Наблюдения и процедура исследований:

- подробное описание процедур, используемых для стандартизации наблюдений и манипуляций, а также для оперативного определения подсчета результатов;

- список всех методов исследования и обоснование их использования;

- подробная информация о применяемых поведенческо-функциональных, патологических, нейрохимических и электрофизиологических процедурах, в том числе информация и детали автоматизированных устройств;

- процедуры калибровки и обеспечения стандартизации устройств и формирования исследуемых групп для процедур тестирования;

- краткое обоснование объяснений любых решений, включающих профессиональное суждение.

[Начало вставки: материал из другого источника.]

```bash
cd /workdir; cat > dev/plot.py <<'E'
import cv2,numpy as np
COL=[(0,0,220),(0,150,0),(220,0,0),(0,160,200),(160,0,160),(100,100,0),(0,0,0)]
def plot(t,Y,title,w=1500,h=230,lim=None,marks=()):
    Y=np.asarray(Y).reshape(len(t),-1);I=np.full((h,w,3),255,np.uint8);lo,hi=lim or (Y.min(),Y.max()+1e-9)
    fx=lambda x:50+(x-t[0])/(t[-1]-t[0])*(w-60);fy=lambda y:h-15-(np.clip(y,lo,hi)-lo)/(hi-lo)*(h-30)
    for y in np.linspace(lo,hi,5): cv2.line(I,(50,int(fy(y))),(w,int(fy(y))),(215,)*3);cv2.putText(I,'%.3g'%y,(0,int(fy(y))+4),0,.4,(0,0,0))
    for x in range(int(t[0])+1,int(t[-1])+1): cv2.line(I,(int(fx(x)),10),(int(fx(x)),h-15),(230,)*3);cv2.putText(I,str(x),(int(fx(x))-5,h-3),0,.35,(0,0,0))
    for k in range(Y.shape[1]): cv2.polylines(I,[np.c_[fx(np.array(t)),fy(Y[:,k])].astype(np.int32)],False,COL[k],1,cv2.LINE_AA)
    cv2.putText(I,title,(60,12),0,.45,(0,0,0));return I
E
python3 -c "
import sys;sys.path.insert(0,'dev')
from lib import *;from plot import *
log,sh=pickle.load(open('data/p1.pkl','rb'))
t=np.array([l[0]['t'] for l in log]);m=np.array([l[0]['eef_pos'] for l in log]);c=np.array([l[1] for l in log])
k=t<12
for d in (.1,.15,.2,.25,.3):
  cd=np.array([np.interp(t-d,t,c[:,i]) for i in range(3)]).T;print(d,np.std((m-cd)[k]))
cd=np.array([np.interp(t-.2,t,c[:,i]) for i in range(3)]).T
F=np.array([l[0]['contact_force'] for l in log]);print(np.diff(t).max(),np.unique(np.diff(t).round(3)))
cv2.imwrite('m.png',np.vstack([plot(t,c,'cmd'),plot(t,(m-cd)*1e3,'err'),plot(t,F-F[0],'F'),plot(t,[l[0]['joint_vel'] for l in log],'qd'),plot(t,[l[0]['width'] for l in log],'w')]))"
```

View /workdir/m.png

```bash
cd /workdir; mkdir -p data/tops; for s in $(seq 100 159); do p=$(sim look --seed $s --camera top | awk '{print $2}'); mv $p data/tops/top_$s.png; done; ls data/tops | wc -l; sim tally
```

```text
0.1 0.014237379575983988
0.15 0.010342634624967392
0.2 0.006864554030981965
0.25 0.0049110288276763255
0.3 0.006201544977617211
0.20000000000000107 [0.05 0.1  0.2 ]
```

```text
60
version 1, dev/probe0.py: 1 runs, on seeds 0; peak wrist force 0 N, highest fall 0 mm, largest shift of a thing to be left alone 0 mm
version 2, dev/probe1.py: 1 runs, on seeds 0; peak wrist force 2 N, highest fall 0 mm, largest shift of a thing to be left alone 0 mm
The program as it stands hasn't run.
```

Результаты (индивидуальные и суммарные, включая средние значения и дисперсии в случае необходимости):

- количество животных в начале и в конце исследования;

- количество животных и пометов, используемых для каждого метода испытаний;

- идентификационный номер каждого животного и помета, из которого он получен;

- размер помета, средний вес при рождении и пол детенышей;

- масса тела и данные по изменению массы тела, в том числе конечные массы тела спариваемых самок и потомства;

- данные о потреблении продуктов питания и воды, в случае необходимости (например, если вводят химические вещества с помощью воды);

- результаты по влиянию токсичности на пол и уровень дозы, включая признаки токсичности или смертности, в том числе время и причины смерти, если это необходимо;

- природа, тяжесть, продолжительность, день начала, время суток и дальнейший ход подробных клинических наблюдений;

- балл по каждому показателю развития (вес, половое созревание и поведенческий онтогенез) на каждом этапе наблюдения;

- подробное описание всех поведенческих, функциональных, невропатологических, нейрохимических, электрофизиологических результатов по полу, в том числе и увеличение, и уменьшение по сравнению с контролем;

- результаты вскрытия;

- масса мозга;

- любые диагнозы, полученные по неврологическим симптомам и поражениям, в том числе природные заболевания или состояния;

- графическое изображение сделанных выводов;

- маломощные изображения для оценки гомологии участков, используемых для морфометрии;

- данные по адсорбции и метаболизму, включая дополнительные результаты отдельного токсико-кинетического исследования, если таковые имеются;

- статистическая обработка результатов, в том числе статистических моделей, используемых для анализа данных и результатов, независимо от того, были ли они существенными или нет;

- список исследовательского персонала, в том числе его профессиональная подготовка.

Обсуждение результатов:

- информация по наличию зависимости доза-эффект по полу и группе;

- соотношение любых других токсических эффектов с выводом о нейротоксическом потенциале химического исследования по полу и группе;

- влияние любой токсико-кинетической информации на выводы;

- подобие эффектов с любым из известных нейротоксикантов;

- данные, подтверждающие надежность и чувствительность метода испытания (т.е. положительные и исторические контрольные данные);

- отношения любые, если имеются между нейропатологическими и функциональными эффектами;

- NOAEL или стандартная доза для спариваемых самок и потомства по полу и группе.

Выводы:

- обсуждение интерпретации всех данных на основе полученных результатов, в том числе заключение о том, является ли химическое соединение причиной развития нейротоксичности и NOAEL.

______________________________

* Для этого примера - пометы отсеиваются до 4 самцов + 4 самок, детеныши-самцы пронумерованы от 1 до 4, детеныши-самки - с 5 по 8.

** Разные детеныши используются для когнитивных тестов в ПНД 23 и юноши (например, четные/нечетные пометы из общего количества 20).